In view of all this, the central question of my dissertation is:

To what extent are Third-Sector-Organisations able to realise their specific advantages within tri-sectoral bargaining networks?

To answer this, two further questions have to be investigated:

1.) In what way is the Third-Sector-Organisation's room for manoeuvre within tri-sectoral bargaining networks enlarged or limited by the specific characteristics of Third-Sector-Organisations such as. their logics of action, their goals, their organisational structure, their ways of financing or their legal forms?

2.) Which characteristics of bargaining networks impede, which ones promote the development of the participating Third-Sector-Organisations?

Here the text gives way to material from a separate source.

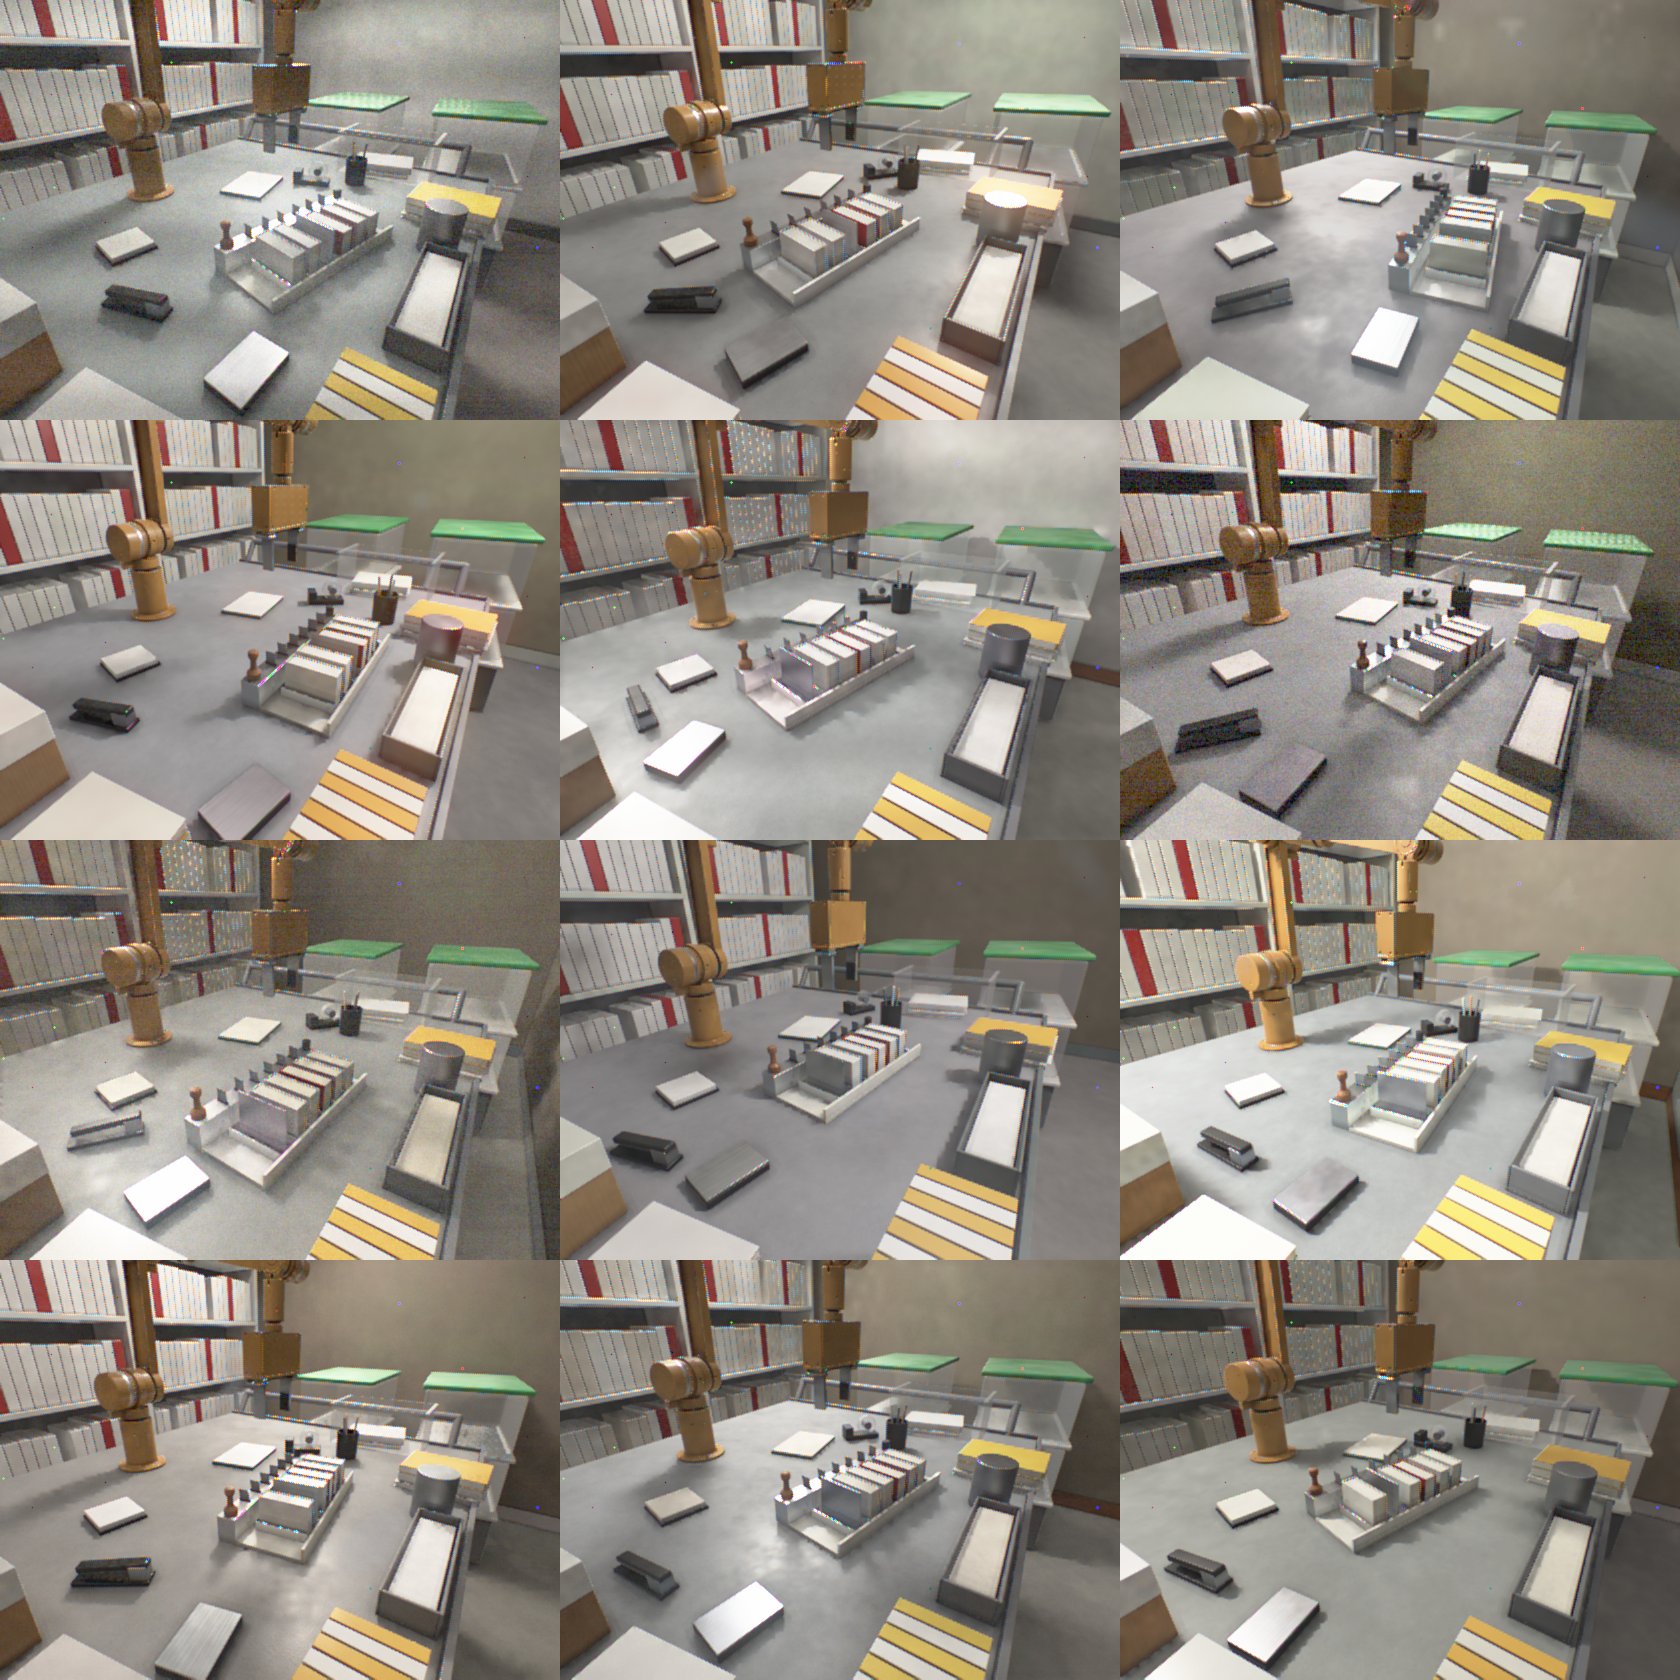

This analysis will concentrate on Germany, as the object of research is not only very complex but also highly dependent on country-specific conditions. The focus of my research will be the local level, where the special advantages of NPO are most visible and on which current employment strategies of Germany as well as the EU-Commission are aimed.



2. Research Programme

The theoretical part of my work comprehends elaborating relevant theoretical approaches of Third-Sector research, governance theory and network analysis. The next part points out specific conditions of Local Partnership in Germany, such as, above all, German and EU-employment policies and policies for developing local economy. In addition to this the present role of each of the three sectors under investigation within German strategies of promoting employment will be analysed. Moreover the already existing empirical studies about Local Partnership will be interpreted with respect to their contribution to the subjects of this dissertation.

As my object of research has hardly been examined with respect to the questions posed above, I am conducting an empirical study of my own, exploring several Local Partnerships in Germany with qualitative methods of research.


3. Reference to the European Social Model

The possible contribution of this dissertation to a future European Social Model is threefold:

First, the ideal of a comprehensive inclusion into society is pivotal to all concepts of a European Social Model. According to the still widespread values of a "labour society", integration into the labour market seems to be a crucial precondition to this societal inclusion.

Second, the majority of European Welfare States is characterised by having institutionalised cooperative modes of conflict-resolution. The Cooperation within bargaining networks would maintain and develop this mode.

Third and last, another distinct feature of the European Social Model is that actors of civil society are involved in the formation of policies as well as their implementation to a great extent. In view of this the results of my dissertation are also meant to give further clues for the possible role of the Third Sector within a future welfare-mix.